Thank you so much, Beth, for having me here to help celebrate your new release. I can’t wait to read Explosive!
Today I’m blogging about an unusual combination: Shakespeare and BDSM.
I love Shakespeare. Call me a geek, but when I was an English major in university, I took one whole course on nothing but Shakespeare and I loved it. My kids make gagging noises when I tell them that, as I cheerfully help them with their high school essays on Hamlet and Romeo and Juliet. But it’s true. Mind you, Shakespeare isn’t something I pick up these days for some light reading. It takes a bit of work. But I love the words he used, all the double entendres and timeless themes.
A while back I was looking through some Shakespeare works hoping for story inspiration, and I came across The Taming of the Shrew. I recall studying this play in university, at the ripe old age of, oh, about nineteen. I was righteously offended that any man would even dream of talking about “taming” a woman, and disgusted at the things Petruccio did to tame Katherine. I remember thinking Petruccio was a total asshole. I didn’t get it at all.

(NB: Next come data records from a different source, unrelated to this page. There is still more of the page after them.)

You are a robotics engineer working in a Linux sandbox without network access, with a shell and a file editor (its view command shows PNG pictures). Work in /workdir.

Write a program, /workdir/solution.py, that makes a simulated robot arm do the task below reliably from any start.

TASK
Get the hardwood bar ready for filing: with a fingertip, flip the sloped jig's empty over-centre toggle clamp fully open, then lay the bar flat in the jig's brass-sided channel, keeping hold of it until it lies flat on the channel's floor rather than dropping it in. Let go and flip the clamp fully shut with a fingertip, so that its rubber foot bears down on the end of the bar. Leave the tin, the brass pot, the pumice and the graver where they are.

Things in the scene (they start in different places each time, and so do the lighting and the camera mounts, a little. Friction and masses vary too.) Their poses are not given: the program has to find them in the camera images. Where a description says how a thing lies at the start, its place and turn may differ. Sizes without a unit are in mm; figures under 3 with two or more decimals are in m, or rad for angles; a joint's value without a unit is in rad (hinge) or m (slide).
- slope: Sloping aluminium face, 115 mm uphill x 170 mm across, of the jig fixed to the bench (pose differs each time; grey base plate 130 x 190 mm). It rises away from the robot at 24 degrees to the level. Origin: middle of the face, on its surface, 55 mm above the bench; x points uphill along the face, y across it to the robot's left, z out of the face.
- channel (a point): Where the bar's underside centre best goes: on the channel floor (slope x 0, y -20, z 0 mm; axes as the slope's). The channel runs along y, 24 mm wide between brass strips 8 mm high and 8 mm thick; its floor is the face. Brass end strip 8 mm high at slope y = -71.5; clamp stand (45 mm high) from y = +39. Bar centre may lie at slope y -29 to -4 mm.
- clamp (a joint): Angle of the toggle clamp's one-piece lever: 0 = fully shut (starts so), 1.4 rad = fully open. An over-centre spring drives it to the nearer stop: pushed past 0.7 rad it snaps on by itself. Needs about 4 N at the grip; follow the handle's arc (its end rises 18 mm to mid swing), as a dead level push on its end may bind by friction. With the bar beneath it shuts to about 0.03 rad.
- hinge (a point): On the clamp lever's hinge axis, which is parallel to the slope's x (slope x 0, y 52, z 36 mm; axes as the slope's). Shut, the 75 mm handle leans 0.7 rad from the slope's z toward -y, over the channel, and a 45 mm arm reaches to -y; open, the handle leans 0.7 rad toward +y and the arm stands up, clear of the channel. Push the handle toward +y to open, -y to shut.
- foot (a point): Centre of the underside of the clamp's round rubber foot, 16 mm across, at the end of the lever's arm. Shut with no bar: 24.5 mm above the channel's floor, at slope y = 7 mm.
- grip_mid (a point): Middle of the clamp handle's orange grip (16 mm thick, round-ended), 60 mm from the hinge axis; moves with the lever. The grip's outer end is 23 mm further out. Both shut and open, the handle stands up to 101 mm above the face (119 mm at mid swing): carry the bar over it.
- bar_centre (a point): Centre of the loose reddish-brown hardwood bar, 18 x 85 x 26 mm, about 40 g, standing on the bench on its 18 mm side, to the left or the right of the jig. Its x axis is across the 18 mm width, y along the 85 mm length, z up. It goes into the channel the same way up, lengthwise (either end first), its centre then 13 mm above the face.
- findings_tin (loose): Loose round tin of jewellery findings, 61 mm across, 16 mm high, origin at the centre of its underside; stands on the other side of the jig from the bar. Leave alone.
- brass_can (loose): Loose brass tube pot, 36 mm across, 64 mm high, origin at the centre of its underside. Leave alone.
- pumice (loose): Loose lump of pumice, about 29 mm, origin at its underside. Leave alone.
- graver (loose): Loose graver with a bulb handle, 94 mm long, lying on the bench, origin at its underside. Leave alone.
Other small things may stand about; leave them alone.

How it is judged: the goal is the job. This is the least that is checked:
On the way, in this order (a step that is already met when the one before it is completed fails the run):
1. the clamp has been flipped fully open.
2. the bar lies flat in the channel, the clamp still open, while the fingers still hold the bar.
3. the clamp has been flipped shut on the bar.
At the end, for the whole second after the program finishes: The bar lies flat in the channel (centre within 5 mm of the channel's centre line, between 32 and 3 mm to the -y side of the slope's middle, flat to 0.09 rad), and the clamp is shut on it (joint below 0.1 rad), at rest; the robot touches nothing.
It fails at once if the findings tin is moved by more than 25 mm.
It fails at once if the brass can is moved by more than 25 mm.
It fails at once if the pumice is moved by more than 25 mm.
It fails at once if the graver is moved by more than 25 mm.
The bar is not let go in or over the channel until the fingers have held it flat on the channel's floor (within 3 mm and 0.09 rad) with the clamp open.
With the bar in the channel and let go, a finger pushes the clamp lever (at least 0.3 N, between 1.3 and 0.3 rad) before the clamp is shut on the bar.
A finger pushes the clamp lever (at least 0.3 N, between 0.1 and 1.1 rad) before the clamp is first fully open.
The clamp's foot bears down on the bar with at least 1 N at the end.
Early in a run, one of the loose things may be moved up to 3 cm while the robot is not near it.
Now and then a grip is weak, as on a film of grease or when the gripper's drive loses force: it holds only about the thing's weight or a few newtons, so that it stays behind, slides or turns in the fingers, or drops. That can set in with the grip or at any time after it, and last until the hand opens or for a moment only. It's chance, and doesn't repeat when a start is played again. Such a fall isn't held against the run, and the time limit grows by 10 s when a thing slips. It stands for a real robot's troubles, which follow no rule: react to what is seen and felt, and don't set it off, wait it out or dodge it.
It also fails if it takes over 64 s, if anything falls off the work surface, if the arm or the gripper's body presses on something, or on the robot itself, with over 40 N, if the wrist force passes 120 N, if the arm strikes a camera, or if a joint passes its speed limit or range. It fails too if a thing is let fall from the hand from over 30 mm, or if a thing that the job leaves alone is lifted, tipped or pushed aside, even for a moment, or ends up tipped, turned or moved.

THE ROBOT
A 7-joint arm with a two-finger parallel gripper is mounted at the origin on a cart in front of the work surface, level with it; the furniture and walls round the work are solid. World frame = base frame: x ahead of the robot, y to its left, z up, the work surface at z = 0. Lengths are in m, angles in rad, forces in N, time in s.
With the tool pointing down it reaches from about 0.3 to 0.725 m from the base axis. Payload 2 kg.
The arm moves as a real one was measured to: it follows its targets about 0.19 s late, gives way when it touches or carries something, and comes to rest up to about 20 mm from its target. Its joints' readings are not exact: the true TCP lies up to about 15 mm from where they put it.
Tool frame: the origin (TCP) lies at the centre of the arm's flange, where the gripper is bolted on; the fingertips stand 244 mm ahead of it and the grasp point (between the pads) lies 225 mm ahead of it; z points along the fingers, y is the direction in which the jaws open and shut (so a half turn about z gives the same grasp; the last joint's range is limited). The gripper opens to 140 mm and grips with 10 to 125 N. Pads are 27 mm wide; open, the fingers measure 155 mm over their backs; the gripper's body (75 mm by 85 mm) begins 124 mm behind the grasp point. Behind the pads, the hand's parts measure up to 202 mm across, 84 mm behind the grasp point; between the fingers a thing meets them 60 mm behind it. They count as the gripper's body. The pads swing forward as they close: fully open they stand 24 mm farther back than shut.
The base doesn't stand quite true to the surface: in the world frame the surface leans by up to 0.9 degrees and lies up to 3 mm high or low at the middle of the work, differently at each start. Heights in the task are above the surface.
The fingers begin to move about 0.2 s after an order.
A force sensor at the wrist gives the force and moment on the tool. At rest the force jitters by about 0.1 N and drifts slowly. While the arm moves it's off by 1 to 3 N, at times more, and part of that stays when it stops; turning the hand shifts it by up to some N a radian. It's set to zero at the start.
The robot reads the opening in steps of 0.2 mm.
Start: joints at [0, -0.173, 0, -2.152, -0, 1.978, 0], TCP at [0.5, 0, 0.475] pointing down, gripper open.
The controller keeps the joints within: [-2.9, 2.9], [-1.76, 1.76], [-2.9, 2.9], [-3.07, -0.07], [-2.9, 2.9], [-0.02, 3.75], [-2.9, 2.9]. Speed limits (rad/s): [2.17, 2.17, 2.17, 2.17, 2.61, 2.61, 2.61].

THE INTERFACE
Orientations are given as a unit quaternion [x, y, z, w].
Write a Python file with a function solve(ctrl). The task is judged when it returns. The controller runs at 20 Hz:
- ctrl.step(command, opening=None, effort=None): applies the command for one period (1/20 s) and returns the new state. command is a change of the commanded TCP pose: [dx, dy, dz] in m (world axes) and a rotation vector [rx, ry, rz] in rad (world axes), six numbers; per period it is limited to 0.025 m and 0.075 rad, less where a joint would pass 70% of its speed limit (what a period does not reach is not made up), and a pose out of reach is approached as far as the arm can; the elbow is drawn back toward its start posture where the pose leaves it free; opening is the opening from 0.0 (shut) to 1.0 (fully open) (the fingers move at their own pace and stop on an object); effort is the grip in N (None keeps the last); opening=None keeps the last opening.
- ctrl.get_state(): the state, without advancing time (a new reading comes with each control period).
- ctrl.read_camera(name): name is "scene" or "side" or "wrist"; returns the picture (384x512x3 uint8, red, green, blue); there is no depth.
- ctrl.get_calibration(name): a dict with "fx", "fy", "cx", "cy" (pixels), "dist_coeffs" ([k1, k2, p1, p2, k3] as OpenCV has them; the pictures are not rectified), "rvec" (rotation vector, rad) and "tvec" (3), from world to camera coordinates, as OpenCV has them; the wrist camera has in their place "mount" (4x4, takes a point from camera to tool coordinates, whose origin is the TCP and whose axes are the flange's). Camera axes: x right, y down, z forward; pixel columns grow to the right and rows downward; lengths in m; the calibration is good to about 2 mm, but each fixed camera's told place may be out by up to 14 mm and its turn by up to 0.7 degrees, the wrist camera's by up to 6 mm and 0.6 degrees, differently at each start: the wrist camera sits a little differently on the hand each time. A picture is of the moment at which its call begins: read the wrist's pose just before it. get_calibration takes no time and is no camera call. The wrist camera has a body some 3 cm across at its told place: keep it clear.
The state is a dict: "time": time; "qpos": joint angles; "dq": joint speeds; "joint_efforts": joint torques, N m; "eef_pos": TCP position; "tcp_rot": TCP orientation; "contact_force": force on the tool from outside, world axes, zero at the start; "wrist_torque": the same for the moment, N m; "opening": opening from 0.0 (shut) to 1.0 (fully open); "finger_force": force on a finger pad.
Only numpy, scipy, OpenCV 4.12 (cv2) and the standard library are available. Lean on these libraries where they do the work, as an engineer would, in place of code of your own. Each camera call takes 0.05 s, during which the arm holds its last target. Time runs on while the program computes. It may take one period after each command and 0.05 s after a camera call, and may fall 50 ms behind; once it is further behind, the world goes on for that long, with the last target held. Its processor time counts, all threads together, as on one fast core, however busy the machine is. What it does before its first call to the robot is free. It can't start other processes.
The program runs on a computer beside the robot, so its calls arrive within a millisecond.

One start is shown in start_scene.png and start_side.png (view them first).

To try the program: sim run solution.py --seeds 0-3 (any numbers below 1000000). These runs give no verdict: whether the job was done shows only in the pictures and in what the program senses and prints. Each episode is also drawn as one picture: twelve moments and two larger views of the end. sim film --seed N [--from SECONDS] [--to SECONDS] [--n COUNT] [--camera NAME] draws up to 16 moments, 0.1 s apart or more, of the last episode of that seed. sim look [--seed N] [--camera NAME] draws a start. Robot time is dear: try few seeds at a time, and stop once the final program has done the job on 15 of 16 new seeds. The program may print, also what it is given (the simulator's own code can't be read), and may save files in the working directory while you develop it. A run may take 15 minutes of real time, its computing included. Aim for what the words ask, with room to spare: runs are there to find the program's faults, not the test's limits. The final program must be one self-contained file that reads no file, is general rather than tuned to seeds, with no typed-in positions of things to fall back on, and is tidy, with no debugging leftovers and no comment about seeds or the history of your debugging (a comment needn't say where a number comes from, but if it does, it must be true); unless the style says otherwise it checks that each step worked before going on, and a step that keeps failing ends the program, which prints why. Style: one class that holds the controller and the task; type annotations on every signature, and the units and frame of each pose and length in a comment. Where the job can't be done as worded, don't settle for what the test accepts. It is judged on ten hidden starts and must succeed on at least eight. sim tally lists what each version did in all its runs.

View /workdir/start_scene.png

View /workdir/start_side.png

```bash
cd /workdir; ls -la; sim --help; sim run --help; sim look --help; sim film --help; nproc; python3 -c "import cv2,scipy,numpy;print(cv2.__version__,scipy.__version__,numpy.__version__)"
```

But as I looked at this story again recently, I was struck by the similarities between Petruccio’s method of “taming” Katherine, and the training a Dominant might give a submissive. I started thinking about the play differently and realised that it could have a modern day telling, with a woman who is strong and independent in the business world, but who doesn’t quite fit in outside that world. A woman whose family (in this case I made it a grandparent, since it seemed unlikely to me that parents would have such old-fashioned ideas in this day and age) wants her to take on traditional female roles. A sister who has taken on those traditional female roles (and yet, she’s not completely happy either) and to whom this woman compares herself. And how deep down inside, this woman’s not entirely happy with the life she’s chosen. She’s just not sure why.
This is how my book Taming Tara, coming November 26 from Ellora’s Cave, came about.
At the beginning of The Taming of the Shrew Katherine comes across as somewhat unlikeable —bad-tempered and sharp-tongued — a shrew. But beneath the surface, perhaps her anger stems from unhappiness. She’s jealous of her sister and the way her family treats her, perhaps worried about her own attractiveness to men and whether she will ever find love and happiness. She’s also strong and intelligent and doesn’t want to just conform to what society thinks she should be.
These days society is not as rigid as it was in Shakespeare’s day, when the only way a woman could find acceptance in society was through marriage and a husband, yet most of us deep down inside want love and family in our lives. And strong, assertive women are often perceived as “bitches” and are threatening to some men (and women).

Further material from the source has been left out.